There are also opportunities for entrepreneurs to offer solutions to help partially address self-control problems. If subtle cues can overly influence eating habits for the worse, then we can also alter our environment to “trick” ourselves to eat better. In his popular 2006 book Mindless Eating, Brian Wansink argued that you can “reengineer your kitchen and your habits. . . . You can eat too much without knowing it, but you can also eat less without knowing it.” When we really want to overcome our behavioral biases, presuming we know they exist, we can nudge ourselves. Or, at least find someone we can pay to give us the needed nudge when we want one.

Take for example stickK, an Internet company developed by behavioral economists that allows people to wage bets against their future selves in order to incentivize their current, acting selves. Suppose a person is struggling to lose weight. That person may use stickK to create a commitment contract that sets incentives for the future self. With stickK, one can input a goal of losing 15 pounds in one year and create a binding financial consequence for failing to meet the goal. The person trying to lose weight might enter a credit card number and authorize a withdrawal of $1,000 if the goal is not met by the deadline. To ramp up the incentives, one might also request that the withdrawn funds be donated to a despised adversary—say the Socialist Party USA. The final step requires the user to enter the contact information of an impartial referee to confirm whether the goal was met. If we really suffer from self-control problems and time-inconsistent preferences, then resources like stickK allow us constrain (or impose costs on) our future selves.

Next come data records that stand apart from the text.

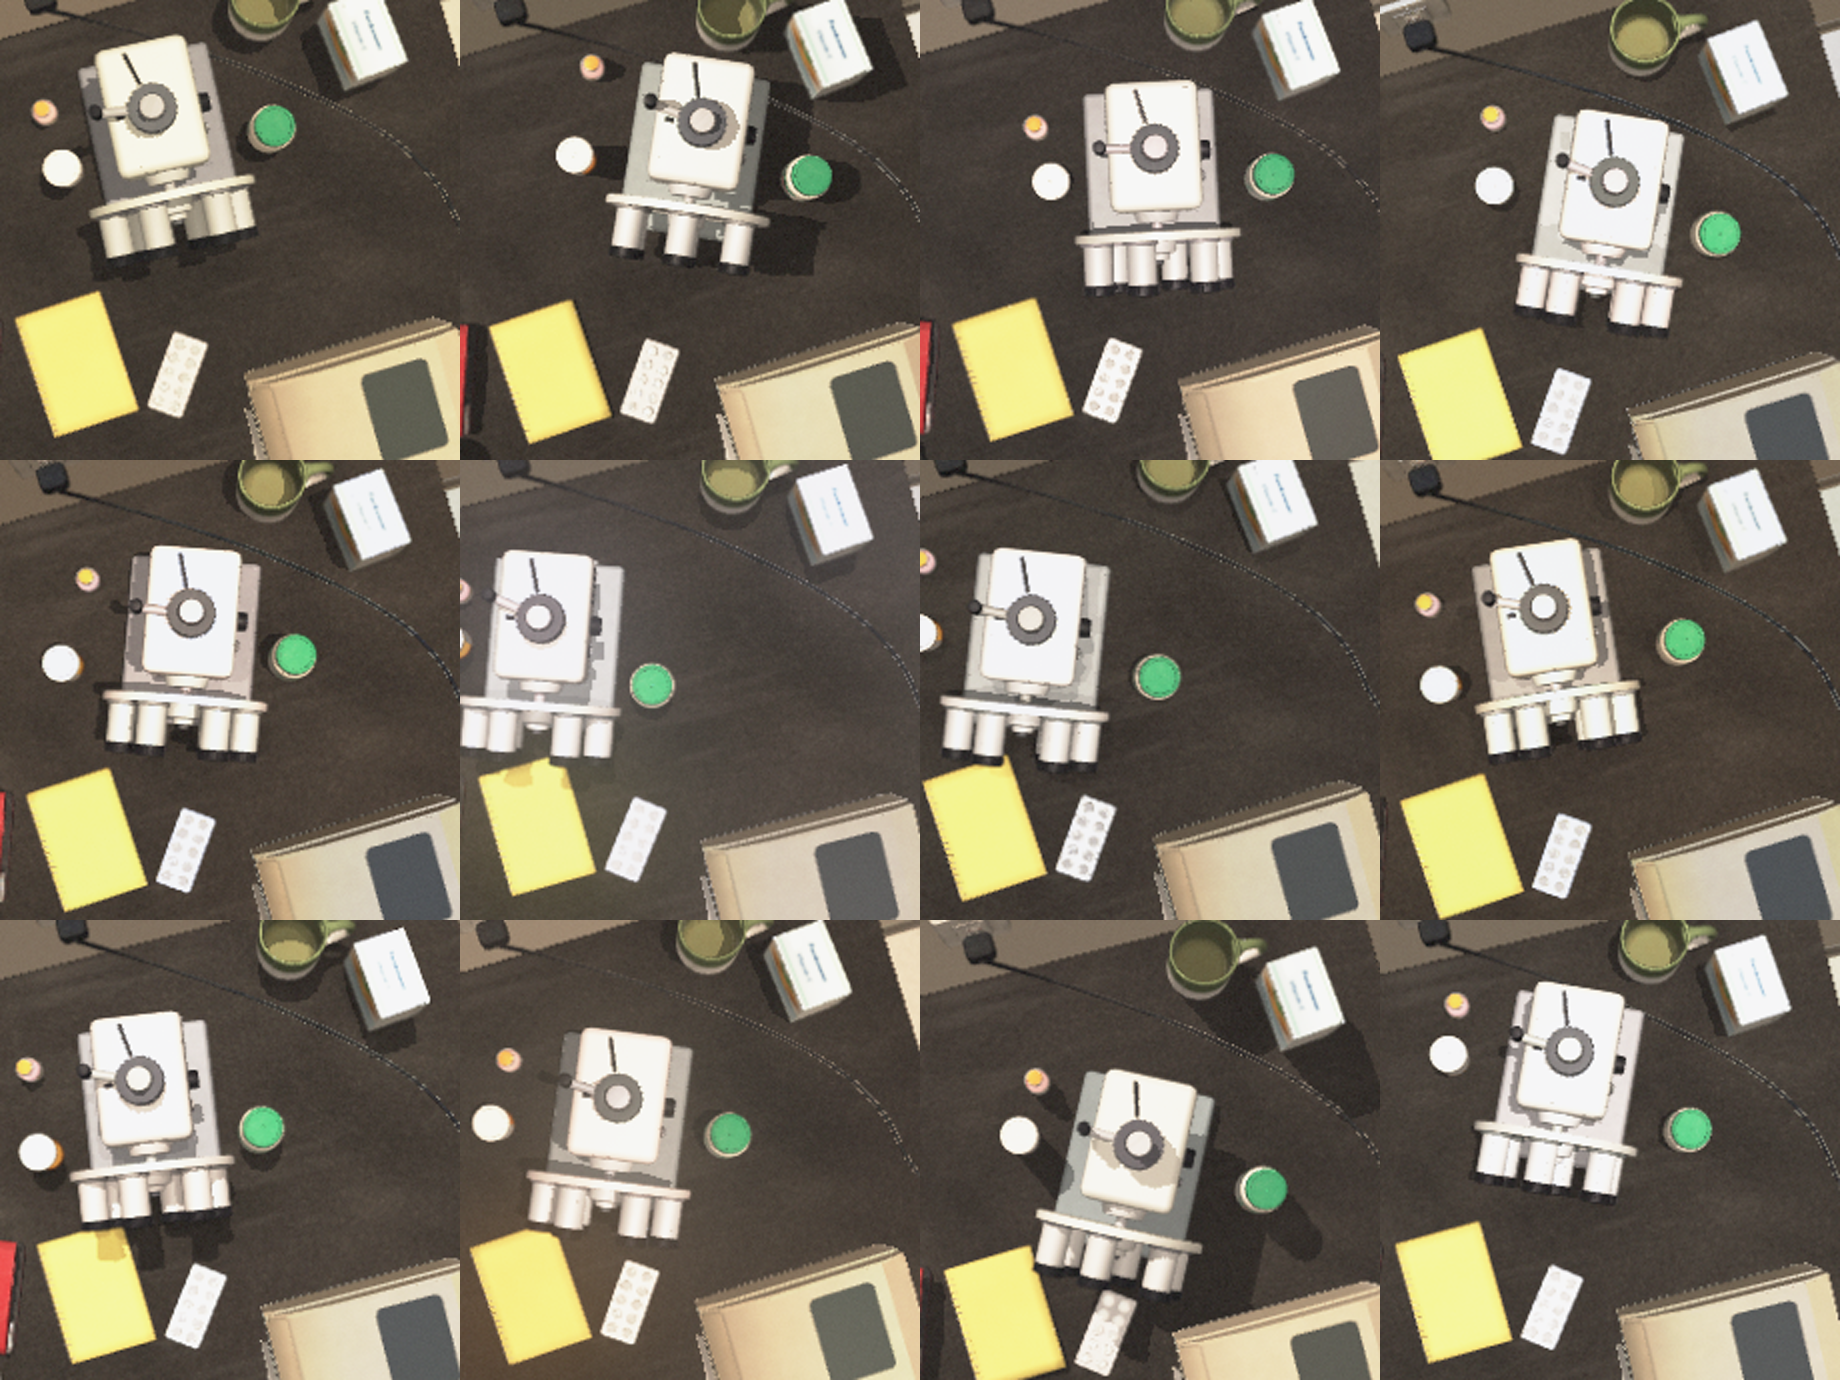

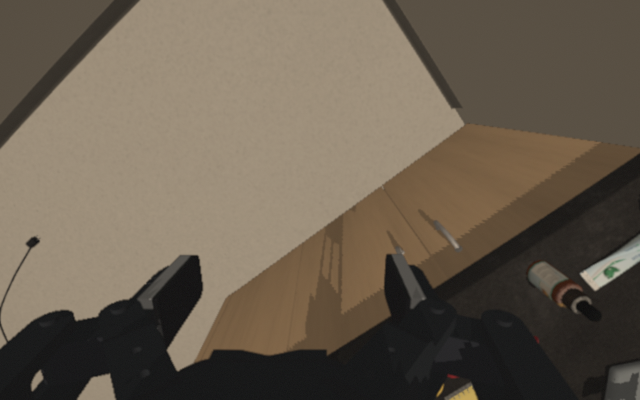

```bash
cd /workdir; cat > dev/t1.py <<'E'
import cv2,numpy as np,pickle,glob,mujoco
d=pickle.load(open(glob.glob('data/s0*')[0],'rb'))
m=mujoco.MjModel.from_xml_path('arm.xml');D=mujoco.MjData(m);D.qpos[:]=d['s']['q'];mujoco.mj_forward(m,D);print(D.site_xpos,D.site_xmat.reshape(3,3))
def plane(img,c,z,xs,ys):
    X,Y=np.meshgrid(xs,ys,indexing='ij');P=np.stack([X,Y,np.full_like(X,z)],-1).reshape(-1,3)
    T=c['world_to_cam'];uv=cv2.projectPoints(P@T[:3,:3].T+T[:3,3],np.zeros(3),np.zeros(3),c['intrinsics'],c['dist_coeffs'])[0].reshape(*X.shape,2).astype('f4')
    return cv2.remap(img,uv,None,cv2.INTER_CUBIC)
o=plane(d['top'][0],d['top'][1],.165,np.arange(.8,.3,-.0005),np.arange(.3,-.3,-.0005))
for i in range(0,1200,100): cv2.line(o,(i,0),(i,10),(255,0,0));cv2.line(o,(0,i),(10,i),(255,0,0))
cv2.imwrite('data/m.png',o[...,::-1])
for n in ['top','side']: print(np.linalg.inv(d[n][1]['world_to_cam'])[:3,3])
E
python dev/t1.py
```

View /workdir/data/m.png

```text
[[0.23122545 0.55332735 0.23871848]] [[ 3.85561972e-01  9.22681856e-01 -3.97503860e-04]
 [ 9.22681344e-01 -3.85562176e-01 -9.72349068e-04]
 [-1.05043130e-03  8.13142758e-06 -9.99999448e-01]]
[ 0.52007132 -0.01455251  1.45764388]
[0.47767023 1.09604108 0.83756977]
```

4. Government vs. Private Nudges: Where do we stand?

It is commonly argued that governments should be allowed to enact paternalistic policies and nudge consumers because businesses do it all the time—such policies would supposedly level the playing field. It is of course true that we are constantly bombarded by advertisements and private nudges. But there is a crucial difference between government and private-business nudges. That difference is the role that competition plays in encouraging businesses to respond to consumers. When we are bamboozled or misled by a company in a way we ultimately dislike, we stop buying its product or find a new supplier. This knowledge often (though not always) constrains companies that fear the loss of reputation that might come from undertaking actions that work against their consumers’ desires. These same incentives prompt entrepreneurs to develop better alternatives. Government, with its power to mandate and coerce, lacks the intense competitive pressures provided by the profit motive. None of this is to say that people might not come to accept and appreciate certain forms of government paternalism (who among us now bristles at seat belt laws?), it is only to say that the fruitful application of behavioral economics to food policy is much more complicated than is often supposed. 

The rise of behavioral economics has bettered our understanding of how consumers make decisions. Proponents of freedom of choice and individual liberty have sometimes found themselves at odds with behavioral economists because of the recent application of these ideas to public policy. But one can accept the premise that consumers sometimes make mistakes while simultaneously rejecting the opinion that expert judgement should override individual choice and market outcomes. Fruitful areas of application for behavioral economics include improving understandings of how individual and private initiatives might work to offset the adverse effects of decision-making biases and providing insights into how such biases affect the incentives of politicians and ultimately shape public policies.